Hi Michael,
I am adding my response to John and Martin at the end of this message.
At 14:51 11-06-2013, Michael Thornburgh wrote:
the intended status is Informational because the specification
describes a protocol that was developed outside the IETF, the
protocol is in widespread use in the Internet today, and may be of
interest to the Internet community. the Shepherd write-up does not
draw any connection (nor is there any connection) between the
intended Informational status and the existence of IPR. aspects of
the protocol that are protected by IPR are disclosed in the
specification and are (and have been) available for the review of
the community. the relevant IPR was disclosed (IPR 1942)
immediately after draft -00 was submitted.
Thanks for the explanation. I don't have any problem with the IPR disclosure.
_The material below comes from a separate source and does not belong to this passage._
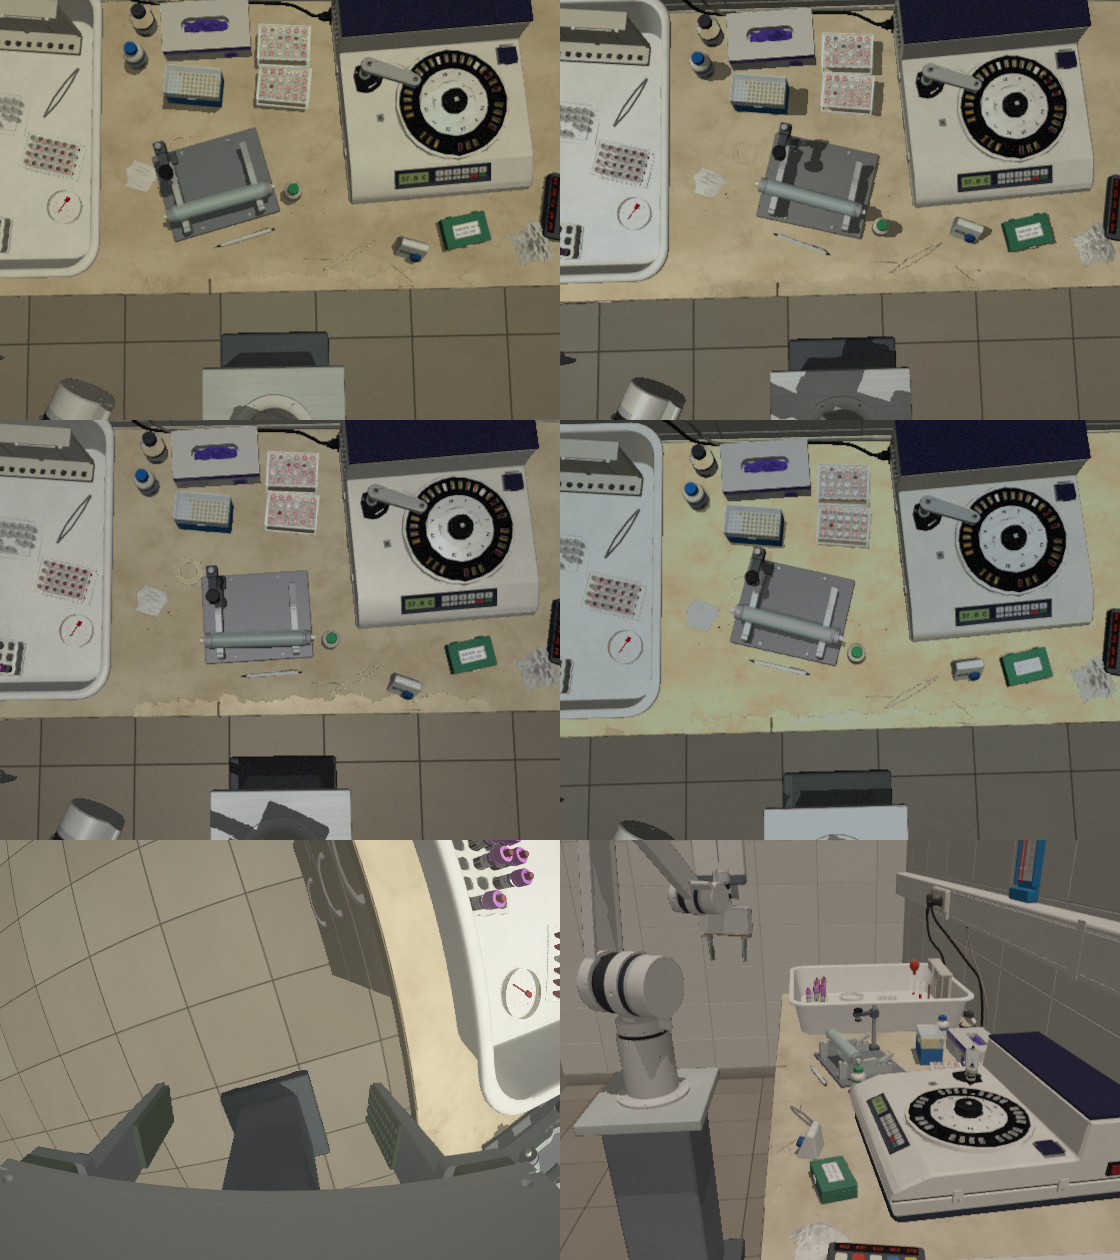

my understanding of the "A-D Sponsored" process for an Informational
track document is that the IETF Last Call should serve as a final
check with the IETF community that there are no important concerns
that have been missed or misunderstood. as this protocol and
specification are not products of an IETF WG, technical changes to
the protocol itself are not expected; however, the specification
should be clear and complete enough that an independent and
interoperable implementation could be created from it. i have
received thorough and detailed feedback from several members of the
community that i believe has helped me improve the quality and
clarity of the specification.
I'll comment about this in my response to Martin.
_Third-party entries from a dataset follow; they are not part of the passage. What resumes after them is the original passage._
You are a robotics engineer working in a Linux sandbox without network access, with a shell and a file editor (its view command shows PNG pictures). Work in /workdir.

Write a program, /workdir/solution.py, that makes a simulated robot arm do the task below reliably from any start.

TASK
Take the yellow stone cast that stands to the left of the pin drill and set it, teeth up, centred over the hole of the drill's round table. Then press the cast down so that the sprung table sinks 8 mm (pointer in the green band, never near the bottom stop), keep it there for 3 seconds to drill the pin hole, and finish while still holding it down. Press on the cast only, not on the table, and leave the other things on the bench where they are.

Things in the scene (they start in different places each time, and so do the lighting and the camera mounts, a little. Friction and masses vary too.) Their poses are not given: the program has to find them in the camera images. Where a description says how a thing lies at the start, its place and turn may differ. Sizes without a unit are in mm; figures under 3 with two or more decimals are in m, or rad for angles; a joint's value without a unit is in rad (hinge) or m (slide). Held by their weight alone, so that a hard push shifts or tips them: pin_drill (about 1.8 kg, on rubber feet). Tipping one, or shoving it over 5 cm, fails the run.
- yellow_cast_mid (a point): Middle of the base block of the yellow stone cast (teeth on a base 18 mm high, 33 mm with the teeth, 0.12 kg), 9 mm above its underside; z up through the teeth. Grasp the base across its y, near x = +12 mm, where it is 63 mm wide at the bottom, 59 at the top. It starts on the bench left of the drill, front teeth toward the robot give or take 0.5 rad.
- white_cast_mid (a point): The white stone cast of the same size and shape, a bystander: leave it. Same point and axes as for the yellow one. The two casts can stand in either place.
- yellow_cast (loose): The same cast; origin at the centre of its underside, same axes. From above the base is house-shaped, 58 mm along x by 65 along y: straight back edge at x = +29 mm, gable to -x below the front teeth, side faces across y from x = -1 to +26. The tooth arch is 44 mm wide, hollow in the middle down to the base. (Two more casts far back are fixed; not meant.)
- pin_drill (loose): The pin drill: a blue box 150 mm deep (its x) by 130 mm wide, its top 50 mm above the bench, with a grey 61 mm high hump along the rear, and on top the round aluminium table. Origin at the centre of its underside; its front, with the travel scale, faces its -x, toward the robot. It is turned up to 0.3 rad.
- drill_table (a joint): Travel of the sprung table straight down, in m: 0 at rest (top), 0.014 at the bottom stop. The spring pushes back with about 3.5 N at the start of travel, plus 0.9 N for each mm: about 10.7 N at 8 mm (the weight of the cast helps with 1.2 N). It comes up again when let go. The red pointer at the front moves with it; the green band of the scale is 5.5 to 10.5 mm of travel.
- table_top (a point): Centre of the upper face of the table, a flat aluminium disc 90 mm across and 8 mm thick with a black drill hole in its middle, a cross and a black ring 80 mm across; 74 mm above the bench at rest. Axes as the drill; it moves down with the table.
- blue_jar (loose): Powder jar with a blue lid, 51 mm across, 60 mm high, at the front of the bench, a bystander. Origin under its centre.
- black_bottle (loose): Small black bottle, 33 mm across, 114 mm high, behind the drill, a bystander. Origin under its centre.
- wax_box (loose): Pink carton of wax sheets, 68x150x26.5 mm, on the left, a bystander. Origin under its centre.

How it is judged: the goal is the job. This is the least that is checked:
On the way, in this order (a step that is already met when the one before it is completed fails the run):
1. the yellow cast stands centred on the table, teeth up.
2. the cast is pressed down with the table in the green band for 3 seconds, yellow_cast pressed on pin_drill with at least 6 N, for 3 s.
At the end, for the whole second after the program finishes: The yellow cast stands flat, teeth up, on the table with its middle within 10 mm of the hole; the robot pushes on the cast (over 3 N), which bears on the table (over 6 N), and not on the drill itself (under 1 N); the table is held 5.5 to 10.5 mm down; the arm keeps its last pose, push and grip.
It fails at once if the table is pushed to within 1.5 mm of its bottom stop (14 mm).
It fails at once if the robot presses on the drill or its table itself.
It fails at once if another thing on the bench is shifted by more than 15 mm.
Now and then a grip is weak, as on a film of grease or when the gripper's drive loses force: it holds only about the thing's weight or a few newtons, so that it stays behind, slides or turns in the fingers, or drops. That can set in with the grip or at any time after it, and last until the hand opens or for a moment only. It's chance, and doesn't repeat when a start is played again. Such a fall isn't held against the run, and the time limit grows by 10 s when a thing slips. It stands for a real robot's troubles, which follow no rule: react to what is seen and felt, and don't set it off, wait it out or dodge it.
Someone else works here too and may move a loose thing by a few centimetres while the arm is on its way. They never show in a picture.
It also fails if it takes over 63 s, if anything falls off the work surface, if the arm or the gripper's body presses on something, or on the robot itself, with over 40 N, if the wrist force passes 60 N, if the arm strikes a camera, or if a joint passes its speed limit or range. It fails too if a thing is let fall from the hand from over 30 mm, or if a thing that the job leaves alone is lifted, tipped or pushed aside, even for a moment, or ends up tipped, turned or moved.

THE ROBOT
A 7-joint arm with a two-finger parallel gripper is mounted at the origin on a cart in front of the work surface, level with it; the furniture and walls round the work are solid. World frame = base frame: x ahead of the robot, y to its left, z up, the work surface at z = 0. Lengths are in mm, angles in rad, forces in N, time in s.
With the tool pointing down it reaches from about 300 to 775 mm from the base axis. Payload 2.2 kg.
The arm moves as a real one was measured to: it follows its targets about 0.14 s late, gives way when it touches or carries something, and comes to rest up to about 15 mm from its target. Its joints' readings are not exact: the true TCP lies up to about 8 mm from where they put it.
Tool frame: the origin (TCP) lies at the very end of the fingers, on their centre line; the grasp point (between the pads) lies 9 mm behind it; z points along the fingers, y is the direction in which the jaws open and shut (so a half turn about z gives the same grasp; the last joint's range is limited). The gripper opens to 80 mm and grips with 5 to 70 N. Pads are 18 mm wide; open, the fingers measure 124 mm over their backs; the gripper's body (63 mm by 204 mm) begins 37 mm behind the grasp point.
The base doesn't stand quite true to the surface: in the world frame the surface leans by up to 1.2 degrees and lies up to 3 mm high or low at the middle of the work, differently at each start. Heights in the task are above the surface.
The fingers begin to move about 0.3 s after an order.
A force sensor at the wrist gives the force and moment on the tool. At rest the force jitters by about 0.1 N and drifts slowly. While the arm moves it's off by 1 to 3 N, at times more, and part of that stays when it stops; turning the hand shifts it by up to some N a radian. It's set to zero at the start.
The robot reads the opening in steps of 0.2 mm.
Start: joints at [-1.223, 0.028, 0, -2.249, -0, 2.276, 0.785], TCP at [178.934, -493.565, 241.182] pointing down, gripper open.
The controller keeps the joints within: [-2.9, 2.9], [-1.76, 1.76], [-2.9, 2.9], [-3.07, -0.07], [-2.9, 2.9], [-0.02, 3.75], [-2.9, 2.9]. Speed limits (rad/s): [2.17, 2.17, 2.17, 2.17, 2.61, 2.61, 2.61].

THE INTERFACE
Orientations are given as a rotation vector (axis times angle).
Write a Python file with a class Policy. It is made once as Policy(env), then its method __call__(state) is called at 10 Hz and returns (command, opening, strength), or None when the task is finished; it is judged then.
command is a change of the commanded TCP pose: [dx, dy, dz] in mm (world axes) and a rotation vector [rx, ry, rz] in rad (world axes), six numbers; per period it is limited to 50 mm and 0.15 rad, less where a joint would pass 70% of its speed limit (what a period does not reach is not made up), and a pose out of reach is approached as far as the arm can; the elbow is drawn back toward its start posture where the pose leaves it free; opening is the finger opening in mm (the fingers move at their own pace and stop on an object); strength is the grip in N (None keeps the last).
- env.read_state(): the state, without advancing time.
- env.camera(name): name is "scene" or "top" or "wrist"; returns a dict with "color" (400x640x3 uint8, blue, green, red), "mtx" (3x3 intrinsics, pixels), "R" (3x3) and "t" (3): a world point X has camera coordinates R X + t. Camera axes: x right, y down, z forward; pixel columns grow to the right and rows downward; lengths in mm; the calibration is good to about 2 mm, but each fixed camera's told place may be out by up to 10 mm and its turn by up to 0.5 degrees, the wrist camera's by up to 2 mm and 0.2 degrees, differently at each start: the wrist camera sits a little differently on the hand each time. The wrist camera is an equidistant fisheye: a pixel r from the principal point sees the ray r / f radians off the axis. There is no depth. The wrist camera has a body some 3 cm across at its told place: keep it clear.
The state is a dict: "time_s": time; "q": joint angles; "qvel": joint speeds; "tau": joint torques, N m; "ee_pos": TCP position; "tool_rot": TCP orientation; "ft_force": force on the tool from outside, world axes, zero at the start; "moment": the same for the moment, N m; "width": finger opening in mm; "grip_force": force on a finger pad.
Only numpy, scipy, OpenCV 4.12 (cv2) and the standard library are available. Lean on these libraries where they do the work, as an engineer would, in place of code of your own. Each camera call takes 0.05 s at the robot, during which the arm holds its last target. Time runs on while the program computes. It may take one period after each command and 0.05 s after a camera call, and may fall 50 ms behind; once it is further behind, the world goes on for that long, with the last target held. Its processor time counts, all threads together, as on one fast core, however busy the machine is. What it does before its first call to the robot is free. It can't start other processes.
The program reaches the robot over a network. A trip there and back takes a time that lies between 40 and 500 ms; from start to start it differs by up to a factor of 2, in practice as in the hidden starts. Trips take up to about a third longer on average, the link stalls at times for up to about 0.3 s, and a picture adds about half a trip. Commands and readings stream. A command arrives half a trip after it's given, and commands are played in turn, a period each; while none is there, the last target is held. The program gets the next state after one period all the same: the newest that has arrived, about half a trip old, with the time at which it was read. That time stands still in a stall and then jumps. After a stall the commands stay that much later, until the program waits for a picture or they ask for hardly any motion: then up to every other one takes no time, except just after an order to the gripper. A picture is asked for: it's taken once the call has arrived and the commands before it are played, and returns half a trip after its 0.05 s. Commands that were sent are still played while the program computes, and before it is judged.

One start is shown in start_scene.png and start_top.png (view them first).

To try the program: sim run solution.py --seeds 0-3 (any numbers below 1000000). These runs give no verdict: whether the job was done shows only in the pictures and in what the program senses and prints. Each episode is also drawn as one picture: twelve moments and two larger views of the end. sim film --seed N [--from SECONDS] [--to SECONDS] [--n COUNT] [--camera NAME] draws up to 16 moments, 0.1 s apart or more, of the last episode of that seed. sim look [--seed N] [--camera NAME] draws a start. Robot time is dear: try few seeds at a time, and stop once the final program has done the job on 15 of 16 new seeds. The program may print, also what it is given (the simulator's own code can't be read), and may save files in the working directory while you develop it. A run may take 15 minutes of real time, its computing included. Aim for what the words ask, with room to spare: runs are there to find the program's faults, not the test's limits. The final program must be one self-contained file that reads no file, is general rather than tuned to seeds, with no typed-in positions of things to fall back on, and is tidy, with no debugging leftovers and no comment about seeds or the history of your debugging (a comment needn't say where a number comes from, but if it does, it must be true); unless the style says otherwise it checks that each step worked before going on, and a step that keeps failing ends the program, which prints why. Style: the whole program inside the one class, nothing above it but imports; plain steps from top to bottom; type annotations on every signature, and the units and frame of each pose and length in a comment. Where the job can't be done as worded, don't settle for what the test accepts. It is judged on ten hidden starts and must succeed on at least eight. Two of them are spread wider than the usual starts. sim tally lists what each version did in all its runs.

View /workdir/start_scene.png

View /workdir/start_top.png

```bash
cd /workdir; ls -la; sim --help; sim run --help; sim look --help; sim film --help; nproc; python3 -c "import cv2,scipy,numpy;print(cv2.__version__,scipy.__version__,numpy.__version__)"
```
in the course of face-to-face discussion at IETF-86 in the TSVWG
meeting, i was prompted to disclose additional detail and
supplementary information about the protocol, which i believe
improves the clarity of the specification.
Yes, I noticed that.
the memo (and the protocol it describes) is not the product of a
WG. the protocol was presented in person at IETF-77 (in the TSV
Area meeting) and IETF-86 (in the TSVWG meeting), and feedback was
solicited on the TSVWG and MMUSIC mailing lists. at this time i am
not aware of any unaddressed concerns regarding this specification,
with the exception of your following comment that i am about to address.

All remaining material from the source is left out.